Pleas against jallikattu, bullock cart races referred to constitute bench

Jallikattu

Photo Courtesy: Internet

The apex court on Friday has referred the Jallikttu cases in regards to its bull-taming sport to the Constitution bench.

Chief Justice Dipak Misra and Juustice RF Nariman bench had framed five questions to be adjudicated on by the Constitution bench.

While giving the orders, Justice Nariman said "We have arranged five questions for the Constitution bench."

Jallikattu, which is also known Eruthazhuvuthal, is a bull-taming sport that is played just in Tamil Nadu, through the nation, as part of the Pongal harvest festival.
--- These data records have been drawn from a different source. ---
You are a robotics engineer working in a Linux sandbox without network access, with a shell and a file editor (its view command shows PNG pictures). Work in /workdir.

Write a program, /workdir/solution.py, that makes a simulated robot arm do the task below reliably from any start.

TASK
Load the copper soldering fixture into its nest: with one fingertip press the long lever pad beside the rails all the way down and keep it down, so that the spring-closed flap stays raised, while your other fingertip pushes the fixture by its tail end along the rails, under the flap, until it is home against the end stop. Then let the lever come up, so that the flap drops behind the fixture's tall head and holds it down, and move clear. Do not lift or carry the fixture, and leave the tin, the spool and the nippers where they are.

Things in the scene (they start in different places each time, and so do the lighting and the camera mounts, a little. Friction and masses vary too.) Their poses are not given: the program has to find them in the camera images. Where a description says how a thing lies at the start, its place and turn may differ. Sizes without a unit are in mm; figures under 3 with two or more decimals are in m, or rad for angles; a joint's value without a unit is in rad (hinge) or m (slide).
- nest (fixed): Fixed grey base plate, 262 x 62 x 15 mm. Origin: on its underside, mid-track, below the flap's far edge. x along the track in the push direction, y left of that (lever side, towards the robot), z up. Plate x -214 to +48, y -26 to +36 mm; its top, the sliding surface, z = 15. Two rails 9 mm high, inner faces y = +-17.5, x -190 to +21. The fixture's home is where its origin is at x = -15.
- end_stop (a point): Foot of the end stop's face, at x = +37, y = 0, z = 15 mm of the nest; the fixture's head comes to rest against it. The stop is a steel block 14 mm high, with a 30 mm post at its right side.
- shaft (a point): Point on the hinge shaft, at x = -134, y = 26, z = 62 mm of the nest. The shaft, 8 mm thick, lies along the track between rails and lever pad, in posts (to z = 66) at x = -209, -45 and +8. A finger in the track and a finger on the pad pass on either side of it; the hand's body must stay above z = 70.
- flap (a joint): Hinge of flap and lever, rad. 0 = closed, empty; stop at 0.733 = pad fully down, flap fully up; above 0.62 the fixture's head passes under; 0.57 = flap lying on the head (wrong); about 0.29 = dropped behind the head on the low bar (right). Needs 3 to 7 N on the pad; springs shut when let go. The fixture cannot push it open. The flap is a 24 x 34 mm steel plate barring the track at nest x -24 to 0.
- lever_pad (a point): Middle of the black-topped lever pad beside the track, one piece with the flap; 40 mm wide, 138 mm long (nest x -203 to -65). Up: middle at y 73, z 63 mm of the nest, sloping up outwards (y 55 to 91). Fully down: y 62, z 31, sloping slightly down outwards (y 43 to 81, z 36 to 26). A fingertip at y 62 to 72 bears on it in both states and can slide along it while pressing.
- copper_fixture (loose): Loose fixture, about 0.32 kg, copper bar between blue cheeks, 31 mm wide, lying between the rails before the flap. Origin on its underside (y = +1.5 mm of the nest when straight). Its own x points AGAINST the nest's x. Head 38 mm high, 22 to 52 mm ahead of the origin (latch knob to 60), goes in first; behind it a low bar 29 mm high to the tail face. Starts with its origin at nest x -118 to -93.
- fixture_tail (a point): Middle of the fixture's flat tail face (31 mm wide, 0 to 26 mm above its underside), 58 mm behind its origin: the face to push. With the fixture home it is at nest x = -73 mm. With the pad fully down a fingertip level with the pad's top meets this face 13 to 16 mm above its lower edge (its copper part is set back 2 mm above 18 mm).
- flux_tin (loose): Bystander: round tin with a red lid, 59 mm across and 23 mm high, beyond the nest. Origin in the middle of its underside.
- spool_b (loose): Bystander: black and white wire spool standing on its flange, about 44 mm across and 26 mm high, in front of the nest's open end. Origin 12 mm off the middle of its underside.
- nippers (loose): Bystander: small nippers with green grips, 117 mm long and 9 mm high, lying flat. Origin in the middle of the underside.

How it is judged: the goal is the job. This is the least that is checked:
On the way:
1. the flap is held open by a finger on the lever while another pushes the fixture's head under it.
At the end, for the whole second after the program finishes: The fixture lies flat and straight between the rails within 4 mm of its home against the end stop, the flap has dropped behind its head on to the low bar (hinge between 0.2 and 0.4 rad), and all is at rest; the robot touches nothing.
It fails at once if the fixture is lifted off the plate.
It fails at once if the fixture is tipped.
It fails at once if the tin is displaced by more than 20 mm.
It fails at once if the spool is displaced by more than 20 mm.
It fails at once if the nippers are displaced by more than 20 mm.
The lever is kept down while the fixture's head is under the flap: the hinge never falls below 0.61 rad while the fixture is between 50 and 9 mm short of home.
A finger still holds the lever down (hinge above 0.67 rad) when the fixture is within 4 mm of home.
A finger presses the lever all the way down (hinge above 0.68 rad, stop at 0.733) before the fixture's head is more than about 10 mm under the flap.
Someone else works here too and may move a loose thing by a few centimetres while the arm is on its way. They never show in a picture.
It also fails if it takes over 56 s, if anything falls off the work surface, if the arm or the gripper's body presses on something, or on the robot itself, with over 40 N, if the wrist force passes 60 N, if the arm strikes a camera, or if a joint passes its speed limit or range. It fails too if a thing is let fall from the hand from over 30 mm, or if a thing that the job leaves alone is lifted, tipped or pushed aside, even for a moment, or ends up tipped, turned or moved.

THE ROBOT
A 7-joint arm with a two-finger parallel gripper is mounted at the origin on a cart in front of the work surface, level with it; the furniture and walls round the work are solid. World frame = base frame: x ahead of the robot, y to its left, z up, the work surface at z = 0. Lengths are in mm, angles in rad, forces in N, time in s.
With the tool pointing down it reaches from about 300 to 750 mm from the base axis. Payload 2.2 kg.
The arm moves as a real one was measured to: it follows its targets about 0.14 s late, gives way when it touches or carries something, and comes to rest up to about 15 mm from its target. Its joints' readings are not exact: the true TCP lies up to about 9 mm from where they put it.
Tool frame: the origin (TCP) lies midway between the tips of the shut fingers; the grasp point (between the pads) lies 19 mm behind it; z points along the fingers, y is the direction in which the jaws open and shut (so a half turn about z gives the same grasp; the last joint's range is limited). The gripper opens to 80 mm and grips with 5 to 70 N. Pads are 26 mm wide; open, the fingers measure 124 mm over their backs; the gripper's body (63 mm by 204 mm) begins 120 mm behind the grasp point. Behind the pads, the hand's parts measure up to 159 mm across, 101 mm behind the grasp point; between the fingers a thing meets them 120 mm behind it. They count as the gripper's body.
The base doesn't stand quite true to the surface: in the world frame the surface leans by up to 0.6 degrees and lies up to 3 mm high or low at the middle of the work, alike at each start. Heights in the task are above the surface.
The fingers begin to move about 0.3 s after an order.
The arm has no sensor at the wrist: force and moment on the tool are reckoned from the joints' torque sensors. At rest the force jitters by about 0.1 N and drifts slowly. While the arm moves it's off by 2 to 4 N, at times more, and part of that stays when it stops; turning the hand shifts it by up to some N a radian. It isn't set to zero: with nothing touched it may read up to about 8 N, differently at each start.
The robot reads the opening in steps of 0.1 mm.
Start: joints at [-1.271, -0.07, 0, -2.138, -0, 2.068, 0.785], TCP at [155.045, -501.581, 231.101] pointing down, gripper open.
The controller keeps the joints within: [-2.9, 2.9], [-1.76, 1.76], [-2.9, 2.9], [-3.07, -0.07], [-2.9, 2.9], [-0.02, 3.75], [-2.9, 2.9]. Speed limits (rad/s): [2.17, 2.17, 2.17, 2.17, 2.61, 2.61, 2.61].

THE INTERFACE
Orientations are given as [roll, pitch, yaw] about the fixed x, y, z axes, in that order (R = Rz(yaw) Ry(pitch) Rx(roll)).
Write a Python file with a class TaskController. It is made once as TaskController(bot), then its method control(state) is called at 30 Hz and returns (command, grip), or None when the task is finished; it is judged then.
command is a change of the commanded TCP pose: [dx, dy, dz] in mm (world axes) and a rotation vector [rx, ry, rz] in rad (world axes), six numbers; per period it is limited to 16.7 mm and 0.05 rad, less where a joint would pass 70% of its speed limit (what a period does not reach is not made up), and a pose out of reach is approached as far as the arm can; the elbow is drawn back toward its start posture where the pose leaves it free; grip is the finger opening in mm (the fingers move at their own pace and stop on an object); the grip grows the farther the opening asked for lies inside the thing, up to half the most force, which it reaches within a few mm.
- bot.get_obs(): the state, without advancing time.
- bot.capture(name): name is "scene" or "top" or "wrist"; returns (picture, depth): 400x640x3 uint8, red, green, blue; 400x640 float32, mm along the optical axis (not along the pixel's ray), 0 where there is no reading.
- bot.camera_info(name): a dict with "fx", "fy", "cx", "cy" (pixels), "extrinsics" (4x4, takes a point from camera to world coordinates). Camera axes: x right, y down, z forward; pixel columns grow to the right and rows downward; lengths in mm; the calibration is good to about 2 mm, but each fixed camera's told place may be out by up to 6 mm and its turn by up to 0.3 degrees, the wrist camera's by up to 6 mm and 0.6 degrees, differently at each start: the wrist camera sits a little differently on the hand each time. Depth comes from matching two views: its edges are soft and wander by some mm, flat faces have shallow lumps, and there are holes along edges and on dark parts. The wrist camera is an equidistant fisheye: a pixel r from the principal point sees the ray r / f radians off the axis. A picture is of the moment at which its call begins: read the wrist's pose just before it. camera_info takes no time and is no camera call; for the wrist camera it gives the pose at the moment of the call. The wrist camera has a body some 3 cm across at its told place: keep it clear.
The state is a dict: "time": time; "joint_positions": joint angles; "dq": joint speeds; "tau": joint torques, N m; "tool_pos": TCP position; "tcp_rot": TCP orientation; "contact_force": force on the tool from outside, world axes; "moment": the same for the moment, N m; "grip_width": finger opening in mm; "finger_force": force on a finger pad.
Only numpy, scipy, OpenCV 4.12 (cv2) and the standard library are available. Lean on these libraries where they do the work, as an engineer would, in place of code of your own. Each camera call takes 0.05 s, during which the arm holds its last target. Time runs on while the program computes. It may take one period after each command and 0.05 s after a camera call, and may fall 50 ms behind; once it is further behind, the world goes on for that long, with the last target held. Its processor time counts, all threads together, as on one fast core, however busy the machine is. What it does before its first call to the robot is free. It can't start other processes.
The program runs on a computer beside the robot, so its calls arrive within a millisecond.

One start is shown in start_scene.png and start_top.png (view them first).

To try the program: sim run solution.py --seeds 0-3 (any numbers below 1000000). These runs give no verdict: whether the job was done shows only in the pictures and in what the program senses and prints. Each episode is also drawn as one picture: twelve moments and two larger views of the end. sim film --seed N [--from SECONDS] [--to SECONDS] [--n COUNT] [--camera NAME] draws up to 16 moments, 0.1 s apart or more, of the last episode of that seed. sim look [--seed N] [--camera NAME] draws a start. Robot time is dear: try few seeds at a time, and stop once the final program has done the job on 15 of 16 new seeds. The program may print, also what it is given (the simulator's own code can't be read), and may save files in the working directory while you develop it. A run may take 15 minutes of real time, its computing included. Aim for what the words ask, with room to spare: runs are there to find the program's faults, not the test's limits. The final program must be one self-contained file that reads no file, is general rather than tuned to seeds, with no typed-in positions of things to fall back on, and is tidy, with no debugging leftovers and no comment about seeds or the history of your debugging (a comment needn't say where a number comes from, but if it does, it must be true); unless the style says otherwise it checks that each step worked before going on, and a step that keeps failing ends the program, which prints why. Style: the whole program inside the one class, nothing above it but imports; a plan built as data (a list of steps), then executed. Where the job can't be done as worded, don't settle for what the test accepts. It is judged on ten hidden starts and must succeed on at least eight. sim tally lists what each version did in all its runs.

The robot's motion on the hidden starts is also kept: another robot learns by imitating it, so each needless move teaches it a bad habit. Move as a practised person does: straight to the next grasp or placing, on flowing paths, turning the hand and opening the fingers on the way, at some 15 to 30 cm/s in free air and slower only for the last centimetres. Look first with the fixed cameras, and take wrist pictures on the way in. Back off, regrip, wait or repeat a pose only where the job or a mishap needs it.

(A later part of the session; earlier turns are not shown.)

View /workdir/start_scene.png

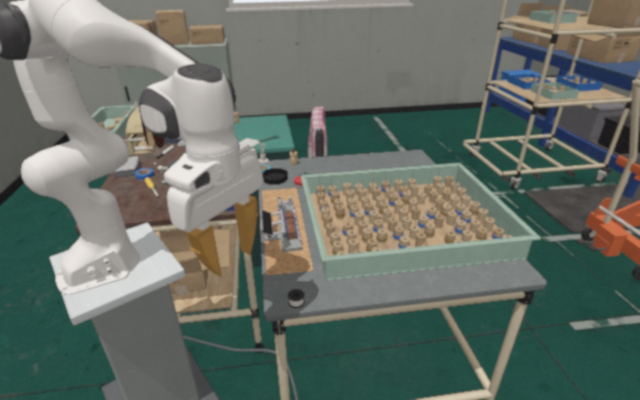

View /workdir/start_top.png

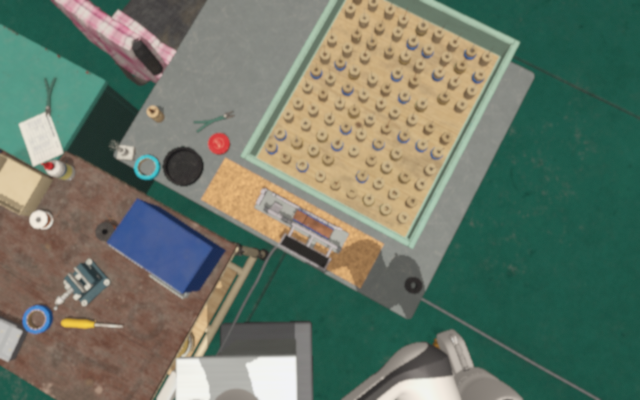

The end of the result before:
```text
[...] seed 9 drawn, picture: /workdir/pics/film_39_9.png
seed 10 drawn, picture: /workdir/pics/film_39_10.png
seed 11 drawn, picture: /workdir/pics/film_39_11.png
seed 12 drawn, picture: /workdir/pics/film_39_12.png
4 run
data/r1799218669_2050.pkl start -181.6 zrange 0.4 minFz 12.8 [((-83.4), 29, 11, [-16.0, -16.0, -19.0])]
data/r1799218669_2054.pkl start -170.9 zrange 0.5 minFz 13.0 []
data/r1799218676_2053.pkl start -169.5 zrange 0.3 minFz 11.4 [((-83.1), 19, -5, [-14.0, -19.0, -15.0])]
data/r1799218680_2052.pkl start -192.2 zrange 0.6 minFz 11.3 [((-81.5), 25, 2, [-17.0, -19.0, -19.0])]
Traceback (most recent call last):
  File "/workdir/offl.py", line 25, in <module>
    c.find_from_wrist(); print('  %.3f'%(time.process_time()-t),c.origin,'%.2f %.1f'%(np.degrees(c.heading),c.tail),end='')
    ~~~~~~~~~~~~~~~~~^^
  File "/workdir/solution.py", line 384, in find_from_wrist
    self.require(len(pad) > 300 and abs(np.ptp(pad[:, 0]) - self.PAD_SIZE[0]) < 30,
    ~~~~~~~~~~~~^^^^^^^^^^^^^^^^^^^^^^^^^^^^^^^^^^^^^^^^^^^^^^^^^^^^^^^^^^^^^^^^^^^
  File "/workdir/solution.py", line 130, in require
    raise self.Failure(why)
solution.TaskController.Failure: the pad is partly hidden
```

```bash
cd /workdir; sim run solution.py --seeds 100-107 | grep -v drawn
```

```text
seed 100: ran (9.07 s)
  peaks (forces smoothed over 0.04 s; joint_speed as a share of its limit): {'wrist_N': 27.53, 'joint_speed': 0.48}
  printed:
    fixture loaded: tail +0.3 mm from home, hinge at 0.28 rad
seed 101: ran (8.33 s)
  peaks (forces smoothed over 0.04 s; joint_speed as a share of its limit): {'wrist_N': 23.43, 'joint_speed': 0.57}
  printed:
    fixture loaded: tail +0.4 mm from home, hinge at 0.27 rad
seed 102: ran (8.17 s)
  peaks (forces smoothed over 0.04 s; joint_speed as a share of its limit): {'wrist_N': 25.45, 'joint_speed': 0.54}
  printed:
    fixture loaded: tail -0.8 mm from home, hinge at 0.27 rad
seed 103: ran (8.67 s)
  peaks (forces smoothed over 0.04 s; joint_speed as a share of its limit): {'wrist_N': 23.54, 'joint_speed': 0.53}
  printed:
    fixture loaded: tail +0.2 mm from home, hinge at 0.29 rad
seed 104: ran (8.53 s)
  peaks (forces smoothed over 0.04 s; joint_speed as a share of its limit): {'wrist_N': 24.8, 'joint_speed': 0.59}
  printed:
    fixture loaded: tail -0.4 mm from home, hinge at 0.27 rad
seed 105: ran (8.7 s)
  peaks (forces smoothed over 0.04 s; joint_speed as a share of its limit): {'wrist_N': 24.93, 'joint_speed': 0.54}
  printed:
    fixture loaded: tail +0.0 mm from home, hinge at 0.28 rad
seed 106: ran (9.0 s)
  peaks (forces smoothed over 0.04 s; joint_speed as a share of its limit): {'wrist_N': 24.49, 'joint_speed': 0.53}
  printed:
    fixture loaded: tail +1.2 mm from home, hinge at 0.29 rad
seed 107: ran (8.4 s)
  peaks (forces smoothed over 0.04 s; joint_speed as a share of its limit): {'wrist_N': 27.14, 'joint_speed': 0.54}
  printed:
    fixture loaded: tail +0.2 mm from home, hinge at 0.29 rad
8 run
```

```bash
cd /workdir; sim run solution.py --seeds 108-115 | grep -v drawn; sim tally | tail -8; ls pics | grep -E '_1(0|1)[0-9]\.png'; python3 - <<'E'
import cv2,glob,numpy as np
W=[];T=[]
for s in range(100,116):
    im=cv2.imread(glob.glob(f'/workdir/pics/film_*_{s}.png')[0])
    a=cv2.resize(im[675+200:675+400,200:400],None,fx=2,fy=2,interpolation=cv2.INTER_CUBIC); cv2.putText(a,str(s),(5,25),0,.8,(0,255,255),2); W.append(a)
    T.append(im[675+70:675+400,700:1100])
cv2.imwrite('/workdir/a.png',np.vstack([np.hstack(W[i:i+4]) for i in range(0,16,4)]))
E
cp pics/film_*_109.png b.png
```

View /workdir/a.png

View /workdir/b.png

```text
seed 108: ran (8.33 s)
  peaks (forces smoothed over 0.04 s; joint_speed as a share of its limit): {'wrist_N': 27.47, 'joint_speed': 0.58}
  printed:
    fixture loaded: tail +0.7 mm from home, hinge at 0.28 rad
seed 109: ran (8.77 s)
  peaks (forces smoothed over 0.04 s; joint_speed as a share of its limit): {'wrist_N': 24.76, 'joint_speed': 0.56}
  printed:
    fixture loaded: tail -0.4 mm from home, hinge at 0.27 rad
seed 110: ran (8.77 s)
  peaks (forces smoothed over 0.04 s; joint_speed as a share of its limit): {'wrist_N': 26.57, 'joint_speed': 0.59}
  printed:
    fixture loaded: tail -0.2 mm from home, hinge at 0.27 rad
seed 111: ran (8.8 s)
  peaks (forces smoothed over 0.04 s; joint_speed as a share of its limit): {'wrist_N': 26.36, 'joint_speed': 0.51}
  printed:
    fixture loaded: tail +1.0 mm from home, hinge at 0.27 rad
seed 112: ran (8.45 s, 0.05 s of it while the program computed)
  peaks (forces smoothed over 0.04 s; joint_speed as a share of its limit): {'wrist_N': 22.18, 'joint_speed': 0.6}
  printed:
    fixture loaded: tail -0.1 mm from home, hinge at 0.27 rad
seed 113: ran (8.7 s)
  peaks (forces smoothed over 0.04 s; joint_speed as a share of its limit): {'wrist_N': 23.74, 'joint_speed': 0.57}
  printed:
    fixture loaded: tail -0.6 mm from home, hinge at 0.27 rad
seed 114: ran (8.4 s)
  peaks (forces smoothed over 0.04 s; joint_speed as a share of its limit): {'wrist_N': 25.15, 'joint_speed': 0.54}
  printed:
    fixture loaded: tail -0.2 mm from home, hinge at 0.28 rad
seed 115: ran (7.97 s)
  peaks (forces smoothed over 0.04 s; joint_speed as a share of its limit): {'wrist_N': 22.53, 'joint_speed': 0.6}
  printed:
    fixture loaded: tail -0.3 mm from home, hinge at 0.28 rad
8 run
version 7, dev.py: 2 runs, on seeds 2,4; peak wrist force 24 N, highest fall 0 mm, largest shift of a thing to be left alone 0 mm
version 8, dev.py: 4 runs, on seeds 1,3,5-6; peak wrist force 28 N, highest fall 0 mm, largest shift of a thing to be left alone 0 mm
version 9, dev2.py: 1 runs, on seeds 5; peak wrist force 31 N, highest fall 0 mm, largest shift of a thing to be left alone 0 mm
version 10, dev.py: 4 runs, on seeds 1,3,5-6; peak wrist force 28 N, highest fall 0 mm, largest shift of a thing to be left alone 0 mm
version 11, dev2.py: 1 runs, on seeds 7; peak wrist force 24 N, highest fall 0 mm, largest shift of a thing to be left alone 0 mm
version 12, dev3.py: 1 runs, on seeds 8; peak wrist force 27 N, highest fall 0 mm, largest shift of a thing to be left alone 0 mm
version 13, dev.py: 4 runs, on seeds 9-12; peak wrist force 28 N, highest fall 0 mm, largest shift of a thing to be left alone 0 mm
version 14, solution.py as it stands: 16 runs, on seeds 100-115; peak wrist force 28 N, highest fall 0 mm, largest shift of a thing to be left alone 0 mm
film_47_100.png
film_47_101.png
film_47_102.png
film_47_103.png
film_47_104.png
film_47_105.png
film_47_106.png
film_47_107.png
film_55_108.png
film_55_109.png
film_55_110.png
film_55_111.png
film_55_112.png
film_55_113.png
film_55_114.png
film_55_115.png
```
On which the top court had earlier on 12 December last year said that it would refer to a five-judge constitution bench a batch of pleas challenging Tamil Nadu and Maharashtra laws for allowing such activities.

However, while reserving its order, it had said the larger bench would take the action on whether states have the "legislative competence" to make such laws on grounds, including that 'jallikattu' and bullock cart racing fell under the cultural rights enshrined under Article 29(1) and can be protected constitutionally.

The state laws have been challenged in the apex court after Tamil Nadu and Maharashtra have amended the central law, the Prevention of Cruelty to Animals Act, 1960, and allowed jallikattu and bullock cart racing.

Supreme Court had dismissed the TN government’s plea that had a request of reviewing the 2014 judgement which banned judgment of using bulls for jallikattu in the state and bullock cart races across India.

2014 judgment had said that bulls cannot be used for performing, either for jallikattu events or bullock-cart races anywhere in India.